Sipei Chen et al. Front Endocrinol (Lausanne). .

Abstract

Background: Vascular calcification (VC) is a well-established risk factor for cardiovascular disease (CVD) and mortality in patients on maintenance hemodialysis (MHD). These patients frequently present with hyperphosphatemia as well as disorders of iron metabolism. This study aims to explore the role of ferritin heavy chain (FTH) in the development and progression of coronary artery calcification (CAC) in patients on MHD and assess its predictive value.

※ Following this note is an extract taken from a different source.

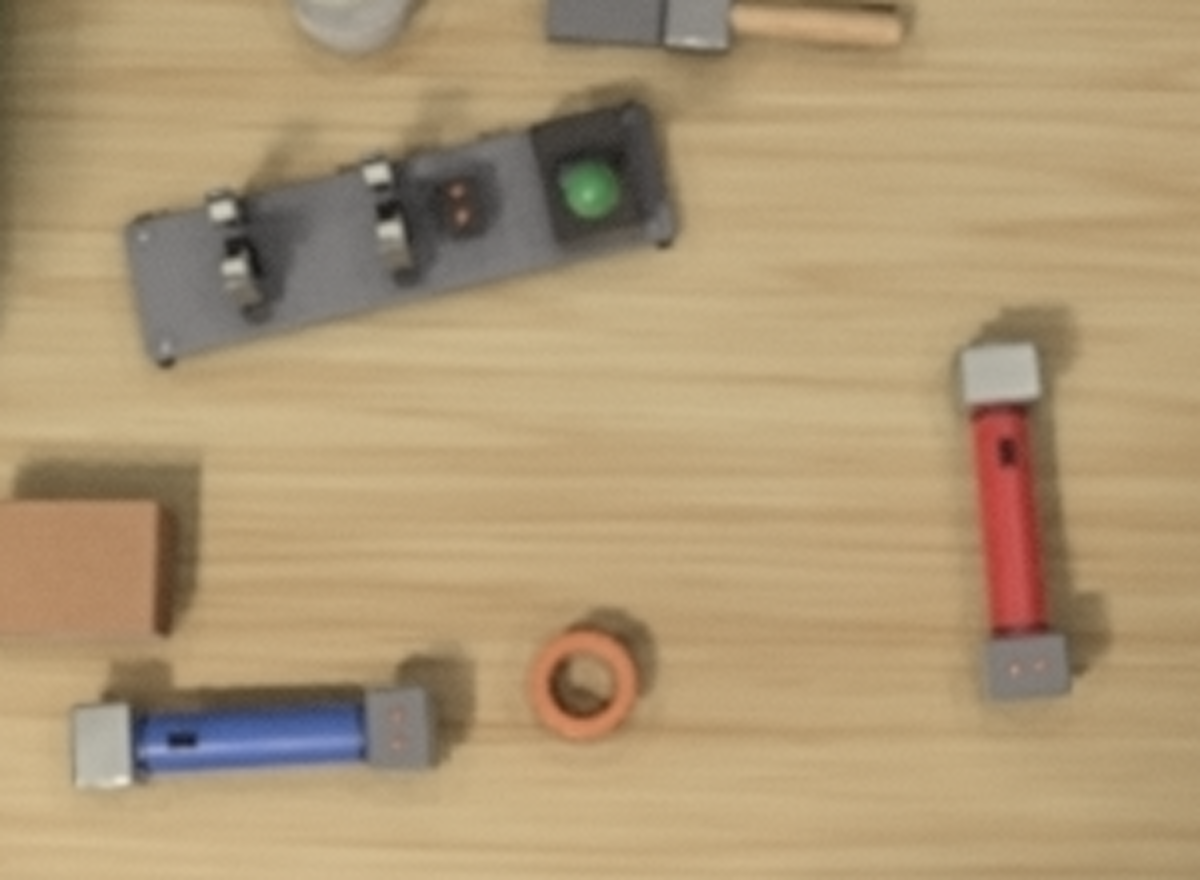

Methods: Using a bioinformatics approach, we analyzed datasets related to VC. In our prospective study, we evaluated the Coronary Artery Calcification Score (CACS) alongside clinical markers, including serum FTH, serum ferritin, and transferrin saturation (TSAT), in patients on MHD at baseline and after a 1-year follow-up.

Results: Fth1 was identified as a differentially expressed gene significantly upregulated in the aorta of both ApoE-/- mice (atherosclerotic calcification model) and chronic kidney disease (CKD) mice (medial calcification model). Among patients on MHD, 85.71% exhibited CAC, with 49.09% showing progression. Patients with CAC tended to be older and have a higher body mass index (BMI). Notably, serum FTH and phosphorus (P) levels were significantly elevated in those with progressive CAC. Elevated serum FTH and high serum P were both independent risk factors for CAC progression and showed predictive value.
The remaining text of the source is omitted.